I’ve always been a dreamer. I’ve probably spent the majority of my life dreaming about my surroundings. Some would say that’s a lack of focus, a disconnect with reality. I don’t really care. For me it was a war tactic. Dreaming has pushed me to pursue impossible situations. It has allowed me to believe in the impossible. My dream is more real than a fake friend’s pledge of loyalty, or a crooked politician’s promise to heal my broken city’s streets. Maybe this dreaming deficiency made it easier for my heart to accept Jesus as my Lord. My Savior. I needed a helper, a hero in my story. When I was a child, all my issues or inconveniences seemed to be far off. I could go play at the park or sing a song in my room, and all my cares just magically disappeared. I could watch Poetic Justice and pretend it was the story of my parents. I could dream that they were overseas and planning a trip to come and get me soon. Sometimes I would tell friends at school my father was in prison for murder. I even forged a letter and brought it to school in fifth grade. My friends almost went for it, until one of them pointed out all of the spelling errors.
I learned about Jesus as a young girl. Learned the Lord’s Prayer, took Communion, sang about how He has the whole world, but that to me was a church thing. I knew how to say prayers at night, but I never heard Him saying anything back to me. For a long time, I secretly thought to myself I was too bad. I bought that God was good, mainly because despite all I’d been through, I still saw the good in the world. Things like music, trees, sunshine, my grandparents.
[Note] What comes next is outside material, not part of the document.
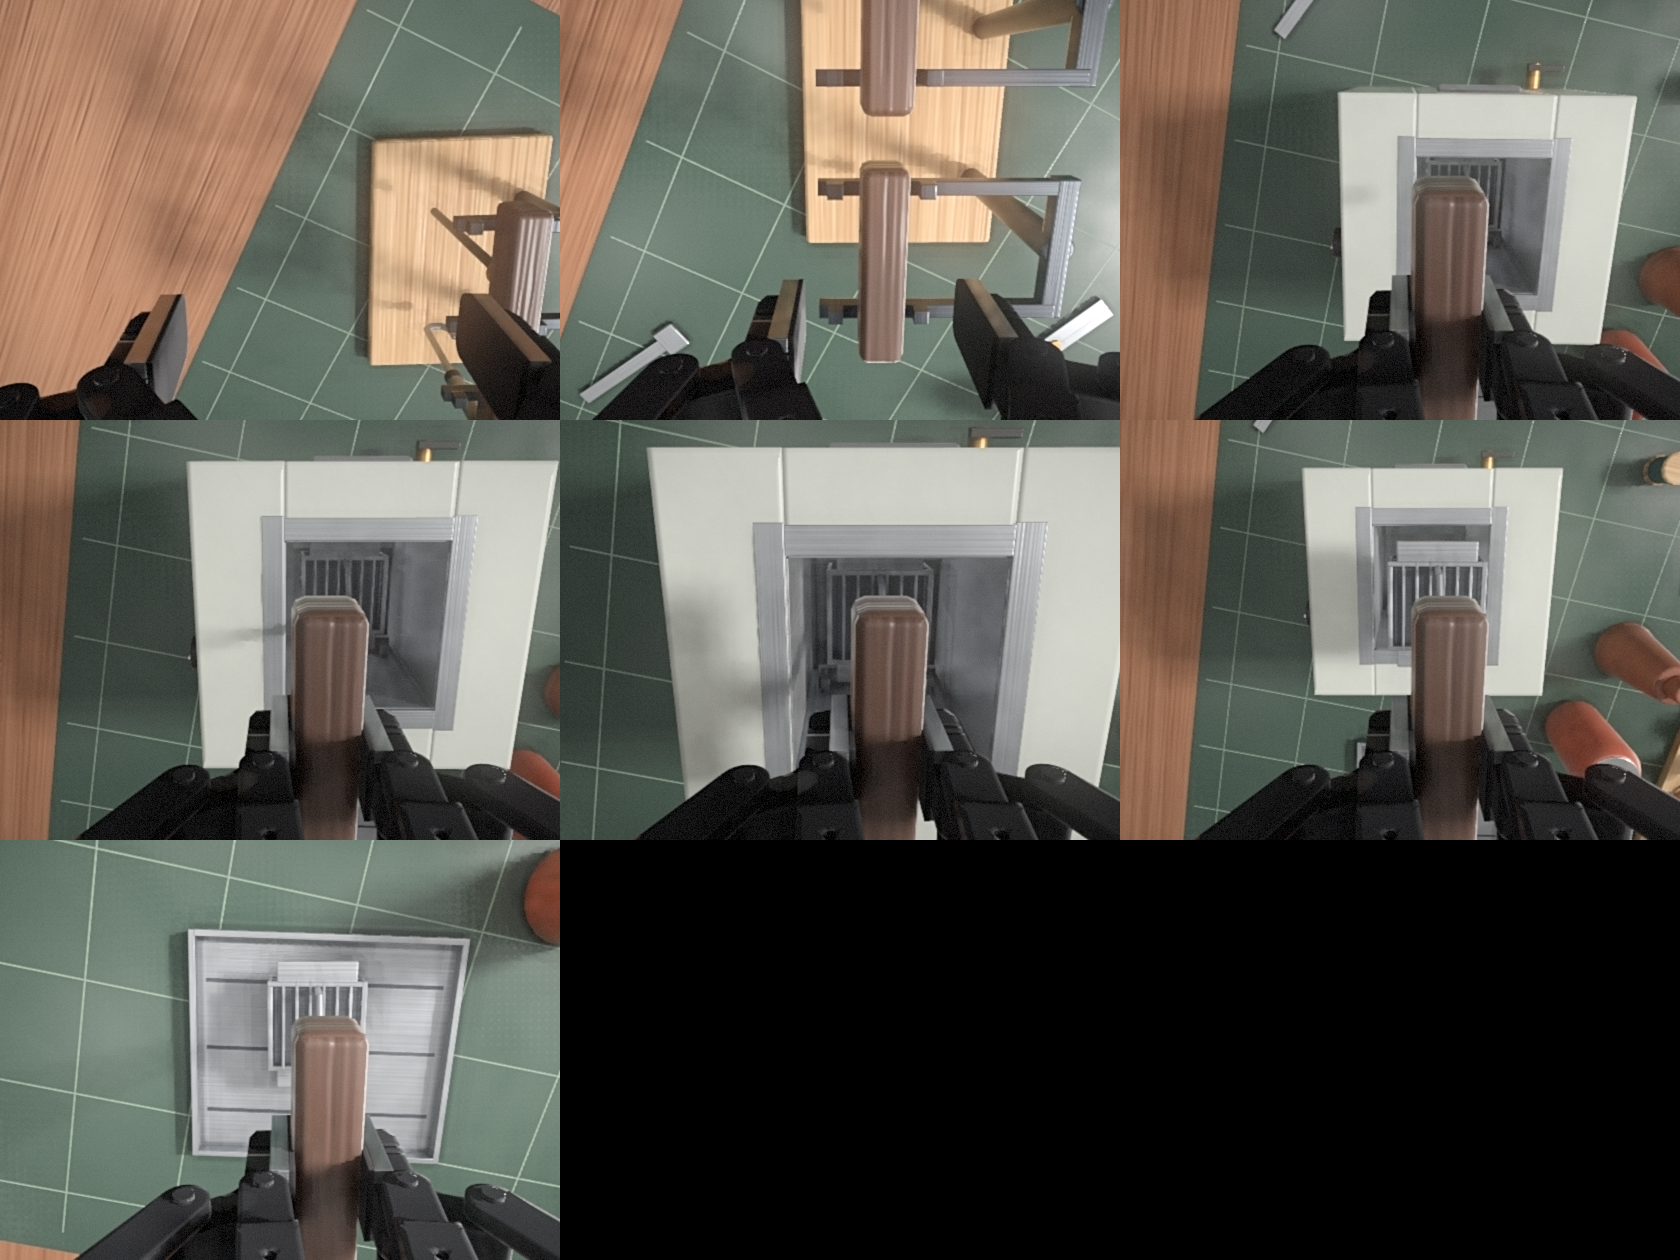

MeMau would sit with me every night and say my prayers with me. When she left my room, I would lie in bed and stare at the ceiling and attempt to talk to God.
Now you lay me down to sleep
I’m still up, Lord, thinking …
What’s wrong with me?
I hate me!
I wish I would die.
I’m weird and I’m always thinking
I’m sad and lonely
Why won’t you ever talk to me?
My skin is black and my hair is curly
The boys call me ugly.
I am ugly.
I wish I had a momma and a daddy
Are you there?
I’m sorry I’m so bad
Please help me.
I really didn’t know much about the person of God. How to access Him, His friendship. Most of the times I would feel extremely guilty and unworthy to the point where I wouldn’t even try to learn anymore. Kenya’s murder brought me to my knees and to the end of myself. I couldn’t sleep at night. I was smoking marijuana and going through alcohol bottles nonstop. I moved on to cigarettes and prescription pills. I became promiscuous, giving my body away. I would go out Monday through Sunday, drinking and partying. I would start fights in the clubs, throwing alcohol bottles and dancing on tables. I was angry. I needed to know that was okay. It was okay to be angry. I thought it was fun at the time, but that’s because I suppressed the truth, the pain.
The truth was I was afraid. Afraid that God didn’t want me, that I wasn’t enough. That somehow, I was not a part of His chosen few and that I would not only live a life of inadequacy but spend an eternity in hell too. I was afraid something was wrong with me. I wanted to be “good.” I just couldn’t. I didn’t have the tools. Wrong was too easy, too accessible, and it felt “good.” It was an answer to my hurt no matter how temporary, or how horrible I would feel in the end. I didn’t know another way; it wasn’t necessarily that I didn’t want another way. I would learn songs at church, but what I really needed to learn is how to live. How to accept Jesus. Why He wasn’t answering me when I prayed. Why I couldn’t seem to understand His concepts. Why I would be up all night terrified, tormented in my thoughts, incapable of believing that Jesus could love me. It would have helped to know how God worked, to hear about how He prepares things, how He works in His own time. It would have helped to know about sin and that He sent His son Jesus to die for me, to take my place in suffering. It would have helped to know about faith, a simple childlike belief in Jesus. In all my years in church, I never heard anyone talk about their torment, their fear. I thought I was crazy, like mentally insane, truly. I must be super evil, I would think to myself, unsaveable.